Horace Silver, avec le recul, ne s'en tire pas si mal. Et on a peut-être tort de mépriser ce disque ou de l'abandonner à l'oubli des étagères poussiéreuses du rayon des dispensables ; réflexe auquel cède la plupart des critiques. Peut-être pour de mauvaises raisons, mais on en parlera également un peu plus tard. Certes, les choix de Copeland ne sont pas toujours des plus heureux. Le casting de voix fait sans doute aussi dans le suranné. Plus embêtant : au lieu de porter la musique à un niveau supérieur (comme c'est franchement le cas chez Max Roach), le chœur semble parfois contenir ses élans. Mais c'est peut-être ici que le paradoxe nous apparait plus clairement. Ce n'est pas parce que ce chœur et la direction qui l'oriente ont quelque chose de daté que l'on peut pour autant classer le tout au rayon des vieilleries balourdes. Peut-être, en premier lieu, parce que Silver a réuni un collectif de musiciens étoilé : Tom Harrell à la trompette, Bob Berg au tenor, Ron Carter à la contrebasse, Al Foster à la batterie. Et que cet aréopage constitue le parfait contraste par rapport à un ensemble de vocalistes qui a au moins le mérite de chanter à l'unisson. A l'ancienne peut-être mais avec une maîtrise et une précision qu'il faut souligner.

Bien sûr, cela ne marche pas sur tout. Sur le morceau d'ouverture, Out of the night (Came you), ça fonctionne (si bien que l'on se demande comment les critiques peuvent être aussi sévères...si l'on n'a pas écouté le reste)... Sur Mood for Maude, c'est même clairement réussi : il y a quelque chose qui rappelle le meilleur des travaux de Vince Guaraldi dans la direction de chœur. Et qui, en fin de compte, contredit un peu ce que j'ai dit plus haut sur la propension des 6 vocalistes à entraîner la session vers le bas. Sur des morceaux plus enlevés, patatras en revanche. En dépit de solos de haut niveau, Togetherness est un épais ratage, même avec l'apport bienveillant de l'excellent et survitaminé Bob Berg, en soutien mélodique discipliné. 
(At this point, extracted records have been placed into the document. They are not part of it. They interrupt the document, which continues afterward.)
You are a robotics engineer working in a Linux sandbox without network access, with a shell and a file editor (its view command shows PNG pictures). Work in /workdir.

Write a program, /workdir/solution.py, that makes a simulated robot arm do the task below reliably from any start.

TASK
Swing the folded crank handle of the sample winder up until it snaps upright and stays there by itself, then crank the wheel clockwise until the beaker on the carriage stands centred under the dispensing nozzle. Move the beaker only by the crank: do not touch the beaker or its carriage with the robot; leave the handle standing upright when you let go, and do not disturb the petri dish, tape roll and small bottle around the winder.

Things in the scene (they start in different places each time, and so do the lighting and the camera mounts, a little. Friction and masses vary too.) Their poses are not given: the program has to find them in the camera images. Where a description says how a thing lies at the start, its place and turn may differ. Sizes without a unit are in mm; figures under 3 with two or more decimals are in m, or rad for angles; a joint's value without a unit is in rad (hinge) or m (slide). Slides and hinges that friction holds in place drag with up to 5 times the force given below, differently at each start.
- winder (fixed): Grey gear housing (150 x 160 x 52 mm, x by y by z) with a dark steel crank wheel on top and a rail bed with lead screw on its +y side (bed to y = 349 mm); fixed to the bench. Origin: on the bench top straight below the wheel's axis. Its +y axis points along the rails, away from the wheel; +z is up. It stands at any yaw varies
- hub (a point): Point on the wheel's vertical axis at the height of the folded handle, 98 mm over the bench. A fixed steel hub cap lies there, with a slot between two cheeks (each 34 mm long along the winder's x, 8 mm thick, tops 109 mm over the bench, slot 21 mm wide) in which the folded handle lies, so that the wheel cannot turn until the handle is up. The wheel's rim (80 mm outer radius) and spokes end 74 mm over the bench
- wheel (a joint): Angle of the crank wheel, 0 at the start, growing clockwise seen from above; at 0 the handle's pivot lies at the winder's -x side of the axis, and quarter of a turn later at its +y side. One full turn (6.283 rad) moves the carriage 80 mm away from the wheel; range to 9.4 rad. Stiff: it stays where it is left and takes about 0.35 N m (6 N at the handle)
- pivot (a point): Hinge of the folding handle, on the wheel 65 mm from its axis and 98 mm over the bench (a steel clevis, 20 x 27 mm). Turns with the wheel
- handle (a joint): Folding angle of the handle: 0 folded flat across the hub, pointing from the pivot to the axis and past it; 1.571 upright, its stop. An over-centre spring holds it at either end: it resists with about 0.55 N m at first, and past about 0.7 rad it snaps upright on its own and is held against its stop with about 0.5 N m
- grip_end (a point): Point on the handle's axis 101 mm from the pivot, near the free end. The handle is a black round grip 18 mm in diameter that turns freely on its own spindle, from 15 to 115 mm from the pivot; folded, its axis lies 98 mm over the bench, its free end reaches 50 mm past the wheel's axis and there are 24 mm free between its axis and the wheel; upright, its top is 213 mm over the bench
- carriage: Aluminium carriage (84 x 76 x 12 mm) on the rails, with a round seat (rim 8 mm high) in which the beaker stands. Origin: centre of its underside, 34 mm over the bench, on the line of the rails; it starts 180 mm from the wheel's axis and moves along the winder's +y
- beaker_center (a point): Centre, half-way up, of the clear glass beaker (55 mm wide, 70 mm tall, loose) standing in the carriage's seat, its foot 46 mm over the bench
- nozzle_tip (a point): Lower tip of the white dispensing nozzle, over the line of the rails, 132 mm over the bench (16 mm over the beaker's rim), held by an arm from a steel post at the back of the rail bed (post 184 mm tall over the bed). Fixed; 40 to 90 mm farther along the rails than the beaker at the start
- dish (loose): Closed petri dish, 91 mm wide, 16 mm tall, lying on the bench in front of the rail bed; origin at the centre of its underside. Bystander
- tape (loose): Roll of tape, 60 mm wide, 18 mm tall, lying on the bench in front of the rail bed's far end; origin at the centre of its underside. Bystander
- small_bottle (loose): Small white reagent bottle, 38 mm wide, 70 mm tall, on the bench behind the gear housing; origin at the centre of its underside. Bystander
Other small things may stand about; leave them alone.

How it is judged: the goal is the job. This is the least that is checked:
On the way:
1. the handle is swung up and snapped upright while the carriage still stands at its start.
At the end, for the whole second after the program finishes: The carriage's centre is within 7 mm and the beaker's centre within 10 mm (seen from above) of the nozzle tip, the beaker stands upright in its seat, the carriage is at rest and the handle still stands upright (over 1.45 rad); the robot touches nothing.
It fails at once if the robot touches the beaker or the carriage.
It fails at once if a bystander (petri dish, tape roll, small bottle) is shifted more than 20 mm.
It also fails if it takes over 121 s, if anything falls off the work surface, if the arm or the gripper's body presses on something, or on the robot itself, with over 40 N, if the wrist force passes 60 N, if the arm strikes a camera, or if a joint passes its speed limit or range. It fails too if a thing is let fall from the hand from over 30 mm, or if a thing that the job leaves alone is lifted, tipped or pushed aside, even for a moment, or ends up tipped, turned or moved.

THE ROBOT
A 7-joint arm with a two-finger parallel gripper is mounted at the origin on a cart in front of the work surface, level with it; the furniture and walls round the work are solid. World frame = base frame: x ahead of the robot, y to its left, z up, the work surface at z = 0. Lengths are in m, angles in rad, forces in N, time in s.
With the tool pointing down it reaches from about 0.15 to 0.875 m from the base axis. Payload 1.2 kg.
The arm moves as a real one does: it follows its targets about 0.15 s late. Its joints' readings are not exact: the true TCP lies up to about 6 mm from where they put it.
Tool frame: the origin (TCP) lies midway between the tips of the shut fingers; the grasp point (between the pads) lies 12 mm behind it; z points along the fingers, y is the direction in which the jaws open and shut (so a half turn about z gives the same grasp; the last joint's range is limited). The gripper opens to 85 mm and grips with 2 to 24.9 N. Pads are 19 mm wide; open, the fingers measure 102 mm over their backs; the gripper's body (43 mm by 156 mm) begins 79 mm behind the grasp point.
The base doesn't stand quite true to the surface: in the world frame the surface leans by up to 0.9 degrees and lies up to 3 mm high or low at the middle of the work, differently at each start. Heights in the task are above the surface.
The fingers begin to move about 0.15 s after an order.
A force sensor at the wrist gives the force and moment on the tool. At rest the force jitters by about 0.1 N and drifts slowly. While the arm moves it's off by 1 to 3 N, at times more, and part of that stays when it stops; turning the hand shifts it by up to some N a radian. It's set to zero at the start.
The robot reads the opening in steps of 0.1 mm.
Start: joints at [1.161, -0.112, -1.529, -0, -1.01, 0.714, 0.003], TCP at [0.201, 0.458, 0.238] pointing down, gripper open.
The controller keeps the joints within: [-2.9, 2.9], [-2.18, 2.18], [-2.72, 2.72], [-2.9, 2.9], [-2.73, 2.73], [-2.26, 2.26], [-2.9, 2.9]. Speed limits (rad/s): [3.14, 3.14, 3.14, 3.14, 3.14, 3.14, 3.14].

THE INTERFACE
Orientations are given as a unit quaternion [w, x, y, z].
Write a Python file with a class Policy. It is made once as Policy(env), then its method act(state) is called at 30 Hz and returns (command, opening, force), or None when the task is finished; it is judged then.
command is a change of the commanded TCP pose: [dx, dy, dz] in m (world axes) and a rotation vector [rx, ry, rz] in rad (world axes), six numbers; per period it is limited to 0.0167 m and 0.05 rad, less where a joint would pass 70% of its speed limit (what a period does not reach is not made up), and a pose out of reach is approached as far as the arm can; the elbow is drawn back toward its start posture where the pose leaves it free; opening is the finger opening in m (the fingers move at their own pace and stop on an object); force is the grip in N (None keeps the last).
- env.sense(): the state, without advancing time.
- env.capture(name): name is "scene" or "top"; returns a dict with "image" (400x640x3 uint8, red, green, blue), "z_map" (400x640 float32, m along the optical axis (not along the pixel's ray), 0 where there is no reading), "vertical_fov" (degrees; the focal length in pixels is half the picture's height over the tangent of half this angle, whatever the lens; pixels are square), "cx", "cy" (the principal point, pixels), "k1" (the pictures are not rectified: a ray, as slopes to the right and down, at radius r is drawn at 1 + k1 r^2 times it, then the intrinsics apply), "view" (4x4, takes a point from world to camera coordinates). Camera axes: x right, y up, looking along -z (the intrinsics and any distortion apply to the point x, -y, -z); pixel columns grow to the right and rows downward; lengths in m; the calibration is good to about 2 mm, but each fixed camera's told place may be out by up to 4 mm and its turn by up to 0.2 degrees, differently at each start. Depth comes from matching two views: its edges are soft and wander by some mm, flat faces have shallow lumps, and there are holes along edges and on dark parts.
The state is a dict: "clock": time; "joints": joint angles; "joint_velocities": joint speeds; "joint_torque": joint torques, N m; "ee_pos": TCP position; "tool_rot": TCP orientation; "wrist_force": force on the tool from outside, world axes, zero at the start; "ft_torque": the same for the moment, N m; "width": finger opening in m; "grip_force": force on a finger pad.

Au-delà du matériau musical (solide), cette session (et toutes celles du même tonneau) est peut-être mésestimée pour de mauvaises raisons. Des raisons qui trouvent leur origine dans les évolutions spirituelles jugées suspectes de Horace Silver dans les 70's. 

Rembobinons. Les années 70 commencent. Tout le monde cherche une vérité qui semble bel et bien se trouver ailleurs. Mais on en revient, comme on est revenu des mirages du LSD. Lennon a écrit Tomorrow never knows en 66 et personne n'a connu d'épiphanie. Coltrane lui-même a fini par se perdre dans le labyrinthe des voix multiples qu'il entendait. Le dernier concert enregistré de cette figure quasi-messianique du jazz au Centre Olatunji de New-York en est la plus triste démonstration. 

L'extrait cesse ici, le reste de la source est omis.